Red Fox Awaka Ehsata – Far below 4.2 seconds for 30m

We said we like specificity and agility on the field, right? Even here, Fox, we need the foundations of speed for several reasons.

Agility is one word for us, but in science, it is divided into several “foxy” abilities such as braking, changing direction, responsiveness to external stimuli/physical forces, and frequency (how many times per second) the athlete performs an action. All of these (including frequency!) heavily utilize the athletic foundation we created earlier in our efforts to gain speed.

The abilities of changing direction and braking use the biomechanical principles of the foot and acceleration, while responsiveness uses the neural motor skills we learned from the latter part of the 30-meter run. And, of course, the speed between the various changes of direction is likely straight-line speed itself.

It is much easier for an athlete to reach an expert level in the spectrum of agility when they have the right athletic foundation.
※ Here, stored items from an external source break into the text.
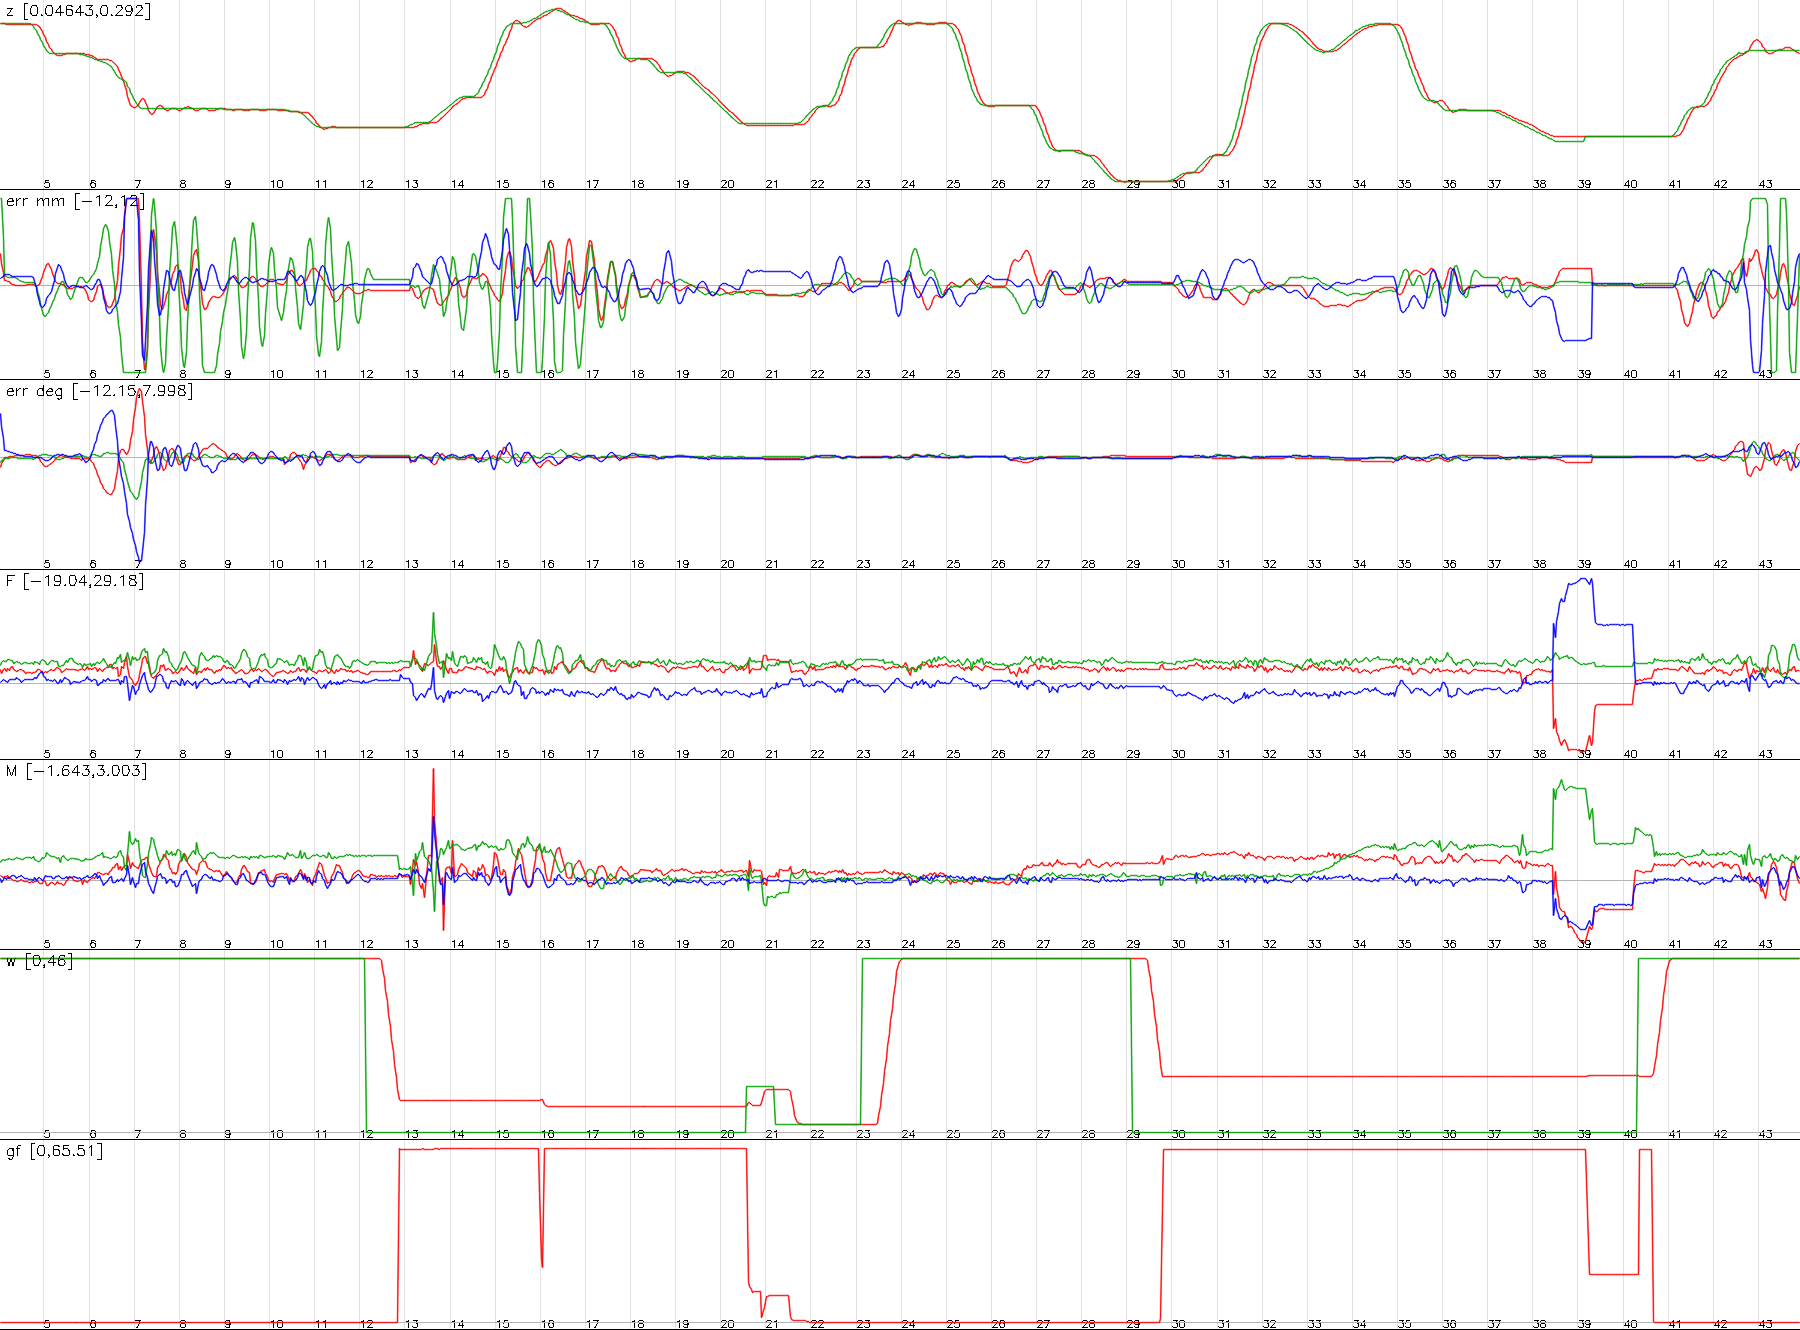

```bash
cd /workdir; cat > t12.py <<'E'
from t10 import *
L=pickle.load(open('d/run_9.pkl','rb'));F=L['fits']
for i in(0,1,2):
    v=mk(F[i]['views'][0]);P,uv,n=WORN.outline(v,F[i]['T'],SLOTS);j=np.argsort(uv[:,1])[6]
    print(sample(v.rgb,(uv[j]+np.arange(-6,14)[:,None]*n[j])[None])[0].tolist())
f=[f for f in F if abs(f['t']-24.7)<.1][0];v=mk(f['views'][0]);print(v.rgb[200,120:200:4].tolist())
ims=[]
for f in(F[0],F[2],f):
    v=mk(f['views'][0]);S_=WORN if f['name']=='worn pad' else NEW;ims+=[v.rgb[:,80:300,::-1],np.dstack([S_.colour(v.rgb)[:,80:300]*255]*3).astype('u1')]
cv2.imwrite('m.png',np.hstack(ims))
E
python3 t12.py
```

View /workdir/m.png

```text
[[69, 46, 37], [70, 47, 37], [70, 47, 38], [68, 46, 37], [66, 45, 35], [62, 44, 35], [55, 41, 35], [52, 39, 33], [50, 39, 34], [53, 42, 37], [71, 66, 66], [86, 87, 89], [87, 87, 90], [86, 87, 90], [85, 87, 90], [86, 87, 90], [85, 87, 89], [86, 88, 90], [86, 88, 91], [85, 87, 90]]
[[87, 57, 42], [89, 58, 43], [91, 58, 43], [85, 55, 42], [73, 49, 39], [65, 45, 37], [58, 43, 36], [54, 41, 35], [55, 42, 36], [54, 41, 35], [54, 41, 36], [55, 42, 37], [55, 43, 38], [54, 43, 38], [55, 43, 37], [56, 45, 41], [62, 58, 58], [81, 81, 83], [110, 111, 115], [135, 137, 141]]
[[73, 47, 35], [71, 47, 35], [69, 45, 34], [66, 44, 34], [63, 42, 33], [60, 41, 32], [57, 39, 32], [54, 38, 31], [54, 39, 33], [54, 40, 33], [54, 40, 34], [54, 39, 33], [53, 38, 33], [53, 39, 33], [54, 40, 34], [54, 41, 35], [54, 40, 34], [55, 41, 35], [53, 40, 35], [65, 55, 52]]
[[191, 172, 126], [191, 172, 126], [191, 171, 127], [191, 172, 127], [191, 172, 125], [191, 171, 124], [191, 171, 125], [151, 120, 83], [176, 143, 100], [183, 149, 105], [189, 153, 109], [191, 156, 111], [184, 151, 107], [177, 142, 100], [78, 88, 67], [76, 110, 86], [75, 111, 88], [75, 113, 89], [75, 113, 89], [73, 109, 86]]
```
This athlete will prolong their career in terms of injury resistance, be happier, and most importantly, perform at a much higher level.

This does not require years and years of laying foundations, as is often perceived in most of our connotations. There are very simple things that need to be learned, most of which are habits of years that can certainly be overcome.
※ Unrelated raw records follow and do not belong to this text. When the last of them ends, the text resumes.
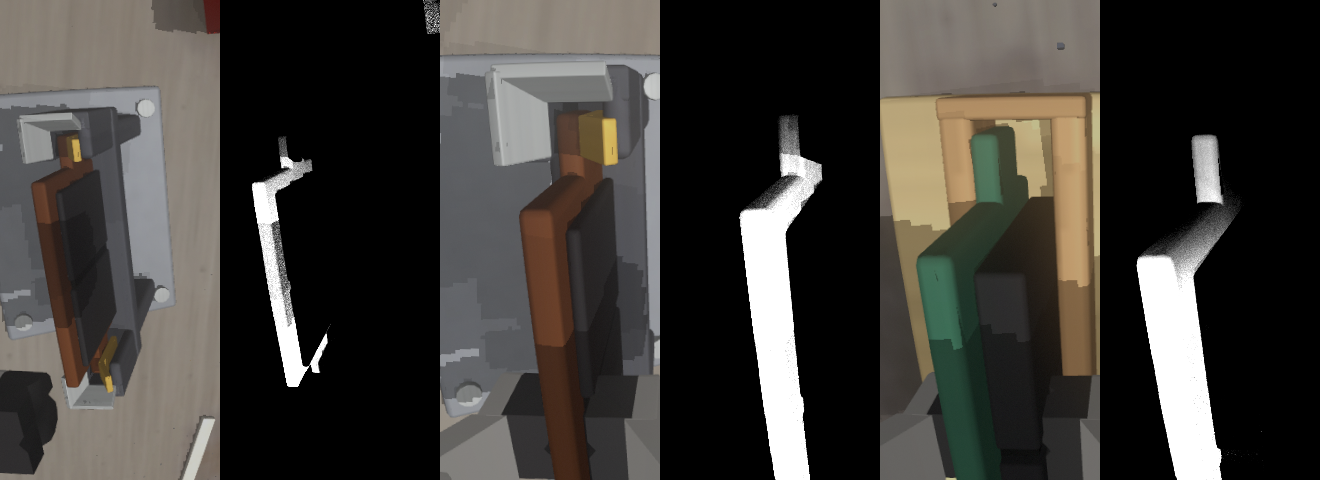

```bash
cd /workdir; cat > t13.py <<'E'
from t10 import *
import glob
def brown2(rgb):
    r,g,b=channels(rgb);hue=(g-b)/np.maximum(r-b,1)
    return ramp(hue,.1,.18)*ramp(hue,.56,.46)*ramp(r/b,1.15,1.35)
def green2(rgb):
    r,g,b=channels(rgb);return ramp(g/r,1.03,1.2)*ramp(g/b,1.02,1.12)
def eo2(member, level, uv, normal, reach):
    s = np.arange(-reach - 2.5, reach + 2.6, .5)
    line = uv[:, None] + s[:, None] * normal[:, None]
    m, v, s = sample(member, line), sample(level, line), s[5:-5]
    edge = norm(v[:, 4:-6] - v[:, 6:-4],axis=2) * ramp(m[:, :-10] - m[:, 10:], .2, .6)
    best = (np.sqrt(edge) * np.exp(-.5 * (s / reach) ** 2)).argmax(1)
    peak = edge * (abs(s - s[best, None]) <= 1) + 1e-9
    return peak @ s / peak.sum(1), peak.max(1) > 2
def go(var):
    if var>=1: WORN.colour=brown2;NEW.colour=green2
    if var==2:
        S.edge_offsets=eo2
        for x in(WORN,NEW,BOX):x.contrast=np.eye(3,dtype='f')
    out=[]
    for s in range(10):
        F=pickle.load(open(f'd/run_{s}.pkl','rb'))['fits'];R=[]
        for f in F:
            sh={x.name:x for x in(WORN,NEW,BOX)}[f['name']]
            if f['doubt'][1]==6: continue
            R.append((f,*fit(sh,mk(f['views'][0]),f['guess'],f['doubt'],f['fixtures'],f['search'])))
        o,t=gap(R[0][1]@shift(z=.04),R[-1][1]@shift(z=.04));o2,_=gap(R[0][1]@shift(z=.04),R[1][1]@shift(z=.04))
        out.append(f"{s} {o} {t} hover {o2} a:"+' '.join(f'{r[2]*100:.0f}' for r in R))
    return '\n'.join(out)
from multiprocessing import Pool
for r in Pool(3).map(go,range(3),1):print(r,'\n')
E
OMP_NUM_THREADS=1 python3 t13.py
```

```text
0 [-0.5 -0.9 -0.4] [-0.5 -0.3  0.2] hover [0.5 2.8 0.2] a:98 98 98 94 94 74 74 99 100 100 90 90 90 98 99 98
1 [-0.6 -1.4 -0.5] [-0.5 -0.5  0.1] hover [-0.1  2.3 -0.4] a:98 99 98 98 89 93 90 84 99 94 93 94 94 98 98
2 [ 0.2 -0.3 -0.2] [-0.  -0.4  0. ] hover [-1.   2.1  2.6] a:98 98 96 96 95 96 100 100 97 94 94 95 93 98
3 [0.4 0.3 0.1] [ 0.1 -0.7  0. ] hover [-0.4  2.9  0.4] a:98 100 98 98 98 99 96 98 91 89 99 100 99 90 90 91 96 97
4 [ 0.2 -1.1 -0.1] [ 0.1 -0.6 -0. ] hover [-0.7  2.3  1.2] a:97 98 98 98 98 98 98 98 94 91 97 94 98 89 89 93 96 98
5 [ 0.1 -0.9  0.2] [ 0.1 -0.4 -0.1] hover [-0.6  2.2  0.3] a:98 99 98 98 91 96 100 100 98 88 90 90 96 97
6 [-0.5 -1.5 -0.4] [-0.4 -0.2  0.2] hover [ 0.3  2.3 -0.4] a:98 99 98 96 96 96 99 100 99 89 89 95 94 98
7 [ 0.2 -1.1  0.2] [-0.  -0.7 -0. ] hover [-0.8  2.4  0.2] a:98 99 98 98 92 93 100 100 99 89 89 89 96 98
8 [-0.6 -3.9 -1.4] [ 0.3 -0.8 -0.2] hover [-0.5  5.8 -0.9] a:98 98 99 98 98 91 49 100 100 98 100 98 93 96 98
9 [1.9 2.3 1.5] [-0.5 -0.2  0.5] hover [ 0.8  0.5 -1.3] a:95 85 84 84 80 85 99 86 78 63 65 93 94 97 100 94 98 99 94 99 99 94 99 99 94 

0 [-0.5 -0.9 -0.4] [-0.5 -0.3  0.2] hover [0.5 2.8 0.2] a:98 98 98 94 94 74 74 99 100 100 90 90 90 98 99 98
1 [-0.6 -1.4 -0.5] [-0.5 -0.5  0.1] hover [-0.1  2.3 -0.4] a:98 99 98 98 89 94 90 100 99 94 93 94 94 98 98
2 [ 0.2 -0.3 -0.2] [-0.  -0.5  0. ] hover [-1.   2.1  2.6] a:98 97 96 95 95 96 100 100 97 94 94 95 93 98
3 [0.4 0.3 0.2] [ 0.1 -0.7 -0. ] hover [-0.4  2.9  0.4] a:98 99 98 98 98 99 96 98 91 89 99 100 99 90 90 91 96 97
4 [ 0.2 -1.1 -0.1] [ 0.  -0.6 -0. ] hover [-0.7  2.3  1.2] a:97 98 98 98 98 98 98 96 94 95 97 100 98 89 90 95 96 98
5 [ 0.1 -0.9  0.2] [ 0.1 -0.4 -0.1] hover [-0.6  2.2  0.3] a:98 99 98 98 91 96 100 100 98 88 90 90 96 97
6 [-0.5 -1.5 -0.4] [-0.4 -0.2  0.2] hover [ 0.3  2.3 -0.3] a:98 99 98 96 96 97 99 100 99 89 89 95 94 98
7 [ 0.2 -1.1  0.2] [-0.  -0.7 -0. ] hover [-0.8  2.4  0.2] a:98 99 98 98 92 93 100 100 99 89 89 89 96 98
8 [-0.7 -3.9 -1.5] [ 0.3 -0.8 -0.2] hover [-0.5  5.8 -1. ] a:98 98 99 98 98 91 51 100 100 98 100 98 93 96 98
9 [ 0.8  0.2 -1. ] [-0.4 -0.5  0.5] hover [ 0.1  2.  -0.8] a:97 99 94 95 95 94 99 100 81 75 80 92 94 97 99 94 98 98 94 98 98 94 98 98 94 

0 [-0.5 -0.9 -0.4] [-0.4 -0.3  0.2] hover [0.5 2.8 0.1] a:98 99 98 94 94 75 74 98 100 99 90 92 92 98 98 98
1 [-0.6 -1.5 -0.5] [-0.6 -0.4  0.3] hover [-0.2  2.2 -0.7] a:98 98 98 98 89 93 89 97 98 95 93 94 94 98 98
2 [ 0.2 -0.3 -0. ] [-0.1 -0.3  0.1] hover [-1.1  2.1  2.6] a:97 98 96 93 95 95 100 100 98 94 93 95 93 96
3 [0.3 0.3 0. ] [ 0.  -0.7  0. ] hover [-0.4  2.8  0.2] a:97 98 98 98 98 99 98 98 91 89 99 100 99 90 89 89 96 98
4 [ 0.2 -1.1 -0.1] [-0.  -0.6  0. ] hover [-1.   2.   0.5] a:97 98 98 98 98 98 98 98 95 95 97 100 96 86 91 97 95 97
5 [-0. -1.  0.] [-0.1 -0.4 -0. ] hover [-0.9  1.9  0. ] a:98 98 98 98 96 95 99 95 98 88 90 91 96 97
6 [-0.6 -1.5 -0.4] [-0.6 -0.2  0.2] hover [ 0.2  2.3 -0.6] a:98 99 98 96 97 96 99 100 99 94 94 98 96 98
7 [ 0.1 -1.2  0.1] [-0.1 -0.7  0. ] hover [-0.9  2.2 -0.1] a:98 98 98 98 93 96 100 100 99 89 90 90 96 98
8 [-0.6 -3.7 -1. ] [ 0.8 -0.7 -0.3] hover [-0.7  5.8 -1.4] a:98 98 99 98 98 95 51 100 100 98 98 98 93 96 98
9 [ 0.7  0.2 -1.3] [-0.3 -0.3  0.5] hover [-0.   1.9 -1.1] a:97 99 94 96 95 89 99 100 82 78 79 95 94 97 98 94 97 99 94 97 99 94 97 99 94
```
The sharp among you might ask at this point, “But coach, you said the fastest sprinters in the world are not agile, and now you say it’s a necessity, it doesn’t hold up.”

Indeed, Olympic sprinters are not agile people. But we are not Olympic sprinters, we are ball sport athletes who probably never experienced authentic technical training and seek to improve several abilities in a short time as part of competitive sports that sometimes do not allow space for this within team training. Our basic speed is not “Olympic speed” – but rather a modest speed that a high-level athlete in 2023 should aspire to. For example, the fastest soccer players will run 30 meters in 3.6 seconds, while an Olympic sprinter will run it in 3.3 and below, a difference of whole meters to the bystander.

Moreover, an Olympic sprinter who chooses to learn the art of agility and retires from their profession as a sprinter will find that they can become amazing very quickly. Their technical foundation is so strong that when they come to learn agility matters, we will deal almost exclusively with fine motor issues and not with crude road-paving. This is very common in the football world, where sprinters are transferred to technical positions in the game (sometimes because there they find a more realistic career option). As can be seen, many famous NFL players in speed positions are former sprinters – and there is no doubt about their agility quality.

Infrastructure work

Endurance in ball sports is often measured by the athlete’s ability to perform a large number of specific high-intensity activities. This is called “speed endurance,” and it can be argued that it is one of the most significant factors in an athlete’s success!

The endurance improvement due to the speed foundation manifests through two mechanisms:

  1. Technical Economy
  2. Relative Endurance

Technical economy is the fuel savings we get due to more correct biomechanics, cleaner power lines, less rotational movement, and more uniform direction towards the goal we are running to. Typically, the untrained ball athlete will run with a strained face, tense shoulders and trapezius, clenched fists, and knees pointing forward and outward. There is no way in the world this will lead to endurance because that athlete is doing double the work per kilometer compared to the economical athlete. This is equivalent to a car “guzzling fuel” unnecessarily due to poor engine design.

Throughout a basketball or soccer game, poor technique in one area can quickly snowball into unnecessary slowness and fatigue.

Fuel costs more on the playing field – Use it wisely!

Relative endurance is the ability of the faster player to “get tired” and still remain faster than their competitor due to their higher initial speed.

Let’s take Player A, a soccer player who runs 30 meters in 4.4 seconds. Player A is not economical, not aesthetic, but fights hard on the field.

In the opposing position, Player B runs 30 meters in 3.6 seconds, he is economical, efficient, and assertive.

Player A plays for about 60 minutes and tires in a snowball effect (due to poor biomechanics) to a level of 5.2 seconds for 30 meters during the game, or 4.8 seconds if his endurance is really good.

Player B plays for about 60 minutes and is still running under 4 seconds under fatigue and with average endurance.

Do you understand the difference under fatigue between the two players? And this is even without discussing what would happen to Player B in specific speed-endurance training. Fox athletes routinely achieve very fast results even under fatigue and injury because much of the ability has shifted from the muscle itself to the art of leverage.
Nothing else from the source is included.